- Date posted
- 3y
- Date posted
- 3y
Comment deleted by user
- Date posted
- 3y
I try to tell myself those things but the ocd is too strong and says things like “you don’t know what every single person with the virus has done to contract it maybe someone did get it in the way that you fear” or “if someone without ocd thought there was a chance there could be contaminated blood on it they would clean it too” or “people could have small cuts like paper cuts or dry cracked skin that bleeds without even noticing so not everyone with the virus might be 100% careful all the time.” I don’t go near the trash can in the garage but others in my household need to take the trash out and they know to keep things clean and wash up after they do for my sake but just the fact that the contaminated trash can is there and the whole process every time someone has to take the trash out is so overwhelming for me still.
- Date posted
- 3y
@J_ All my usual compulsions and fears throughout the day are just exacerbated, and it makes it harder to let things go that I might be able to on an easier day.
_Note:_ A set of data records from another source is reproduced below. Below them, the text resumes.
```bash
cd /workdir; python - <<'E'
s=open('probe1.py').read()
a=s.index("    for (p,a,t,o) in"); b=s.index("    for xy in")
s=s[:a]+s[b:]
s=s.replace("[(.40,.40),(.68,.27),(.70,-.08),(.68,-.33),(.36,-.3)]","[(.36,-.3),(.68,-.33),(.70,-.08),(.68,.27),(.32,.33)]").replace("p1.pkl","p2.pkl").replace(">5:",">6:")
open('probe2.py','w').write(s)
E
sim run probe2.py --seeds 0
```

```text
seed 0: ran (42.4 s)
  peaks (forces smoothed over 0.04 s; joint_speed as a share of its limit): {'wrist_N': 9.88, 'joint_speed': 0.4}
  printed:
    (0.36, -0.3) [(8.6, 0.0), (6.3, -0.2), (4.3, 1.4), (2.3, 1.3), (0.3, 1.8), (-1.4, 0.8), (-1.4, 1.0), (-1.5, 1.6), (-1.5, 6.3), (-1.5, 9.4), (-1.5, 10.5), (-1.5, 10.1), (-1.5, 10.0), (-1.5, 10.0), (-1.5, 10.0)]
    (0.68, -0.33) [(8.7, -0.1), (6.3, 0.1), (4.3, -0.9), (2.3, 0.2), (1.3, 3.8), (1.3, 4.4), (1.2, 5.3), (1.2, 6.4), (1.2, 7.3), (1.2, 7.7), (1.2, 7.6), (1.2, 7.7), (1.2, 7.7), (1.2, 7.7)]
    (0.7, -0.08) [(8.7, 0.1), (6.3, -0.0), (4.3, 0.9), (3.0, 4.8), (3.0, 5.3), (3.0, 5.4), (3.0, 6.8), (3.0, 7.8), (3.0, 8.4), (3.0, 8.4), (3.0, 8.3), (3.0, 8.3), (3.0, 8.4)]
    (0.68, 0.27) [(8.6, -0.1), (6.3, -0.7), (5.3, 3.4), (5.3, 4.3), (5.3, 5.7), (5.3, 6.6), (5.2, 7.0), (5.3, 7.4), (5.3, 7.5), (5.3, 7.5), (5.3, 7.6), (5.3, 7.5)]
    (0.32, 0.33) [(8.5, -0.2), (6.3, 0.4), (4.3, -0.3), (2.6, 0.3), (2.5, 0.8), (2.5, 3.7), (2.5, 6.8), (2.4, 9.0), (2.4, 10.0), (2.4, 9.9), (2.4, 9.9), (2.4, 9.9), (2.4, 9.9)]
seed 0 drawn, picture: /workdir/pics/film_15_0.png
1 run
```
For example I have huge problems with red specks in the house. On a good day I might’ve been able to dismiss it and say it’s probably just from food or something, or I haven’t left the house in months so it couldn’t be blood from a stranger, but lately dismissing something like that feels way too scary and impossible cause of the fears being exacerbated. On a good day I might be able to touch a food package and think it’s ok but lately since the fear has been worse I’ll think about someone with the virus potentially touching the item in the store before my mom brought it home and have to wash my hands.